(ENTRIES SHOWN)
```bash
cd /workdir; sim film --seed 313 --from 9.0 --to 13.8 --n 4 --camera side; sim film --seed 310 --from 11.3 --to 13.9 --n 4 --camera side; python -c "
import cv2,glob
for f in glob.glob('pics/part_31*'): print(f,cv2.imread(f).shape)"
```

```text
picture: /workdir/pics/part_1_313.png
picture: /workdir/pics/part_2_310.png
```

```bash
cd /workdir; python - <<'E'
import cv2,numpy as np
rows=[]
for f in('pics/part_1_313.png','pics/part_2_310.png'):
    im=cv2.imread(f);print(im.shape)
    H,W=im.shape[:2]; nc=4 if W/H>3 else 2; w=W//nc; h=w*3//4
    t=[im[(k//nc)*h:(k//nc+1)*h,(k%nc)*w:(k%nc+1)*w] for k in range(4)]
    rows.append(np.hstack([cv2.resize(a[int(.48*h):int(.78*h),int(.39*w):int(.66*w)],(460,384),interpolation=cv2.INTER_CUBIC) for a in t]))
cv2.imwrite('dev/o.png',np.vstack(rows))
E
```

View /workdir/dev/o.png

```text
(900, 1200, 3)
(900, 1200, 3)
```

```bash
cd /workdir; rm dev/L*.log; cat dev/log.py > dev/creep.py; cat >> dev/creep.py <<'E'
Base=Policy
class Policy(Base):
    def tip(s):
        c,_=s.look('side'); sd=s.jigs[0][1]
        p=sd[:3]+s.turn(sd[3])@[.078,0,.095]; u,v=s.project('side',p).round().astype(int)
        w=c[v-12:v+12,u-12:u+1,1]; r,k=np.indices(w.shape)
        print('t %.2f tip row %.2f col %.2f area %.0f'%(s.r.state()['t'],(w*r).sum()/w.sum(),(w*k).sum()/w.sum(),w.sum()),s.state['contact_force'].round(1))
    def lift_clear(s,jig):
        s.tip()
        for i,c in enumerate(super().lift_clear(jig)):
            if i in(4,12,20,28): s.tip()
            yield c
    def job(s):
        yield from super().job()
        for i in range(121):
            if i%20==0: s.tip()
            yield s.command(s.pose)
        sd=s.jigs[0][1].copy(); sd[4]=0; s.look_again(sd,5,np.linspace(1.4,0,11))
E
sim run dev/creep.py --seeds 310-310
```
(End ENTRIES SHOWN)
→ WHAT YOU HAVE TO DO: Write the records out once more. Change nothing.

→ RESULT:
```bash
cd /workdir; sim film --seed 313 --from 9.0 --to 13.8 --n 4 --camera side; sim film --seed 310 --from 11.3 --to 13.9 --n 4 --camera side; python -c "
import cv2,glob
for f in glob.glob('pics/part_31*'): print(f,cv2.imread(f).shape)"
```

```text
picture: /workdir/pics/part_1_313.png
picture: /workdir/pics/part_2_310.png
```

```bash
cd /workdir; python - <<'E'
import cv2,numpy as np
rows=[]
for f in('pics/part_1_313.png','pics/part_2_310.png'):
    im=cv2.imread(f);print(im.shape)
    H,W=im.shape[:2]; nc=4 if W/H>3 else 2; w=W//nc; h=w*3//4
    t=[im[(k//nc)*h:(k//nc+1)*h,(k%nc)*w:(k%nc+1)*w] for k in range(4)]
    rows.append(np.hstack([cv2.resize(a[int(.48*h):int(.78*h),int(.39*w):int(.66*w)],(460,384),interpolation=cv2.INTER_CUBIC) for a in t]))
cv2.imwrite('dev/o.png',np.vstack(rows))
E
```

View /workdir/dev/o.png

```text
(900, 1200, 3)
(900, 1200, 3)
```

```bash
cd /workdir; rm dev/L*.log; cat dev/log.py > dev/creep.py; cat >> dev/creep.py <<'E'
Base=Policy
class Policy(Base):
    def tip(s):
        c,_=s.look('side'); sd=s.jigs[0][1]
        p=sd[:3]+s.turn(sd[3])@[.078,0,.095]; u,v=s.project('side',p).round().astype(int)
        w=c[v-12:v+12,u-12:u+1,1]; r,k=np.indices(w.shape)
        print('t %.2f tip row %.2f col %.2f area %.0f'%(s.r.state()['t'],(w*r).sum()/w.sum(),(w*k).sum()/w.sum(),w.sum()),s.state['contact_force'].round(1))
    def lift_clear(s,jig):
        s.tip()
        for i,c in enumerate(super().lift_clear(jig)):
            if i in(4,12,20,28): s.tip()
            yield c
    def job(s):
        yield from super().job()
        for i in range(121):
            if i%20==0: s.tip()
            yield s.command(s.pose)
        sd=s.jigs[0][1].copy(); sd[4]=0; s.look_again(sd,5,np.linspace(1.4,0,11))
E
sim run dev/creep.py --seeds 310-310
```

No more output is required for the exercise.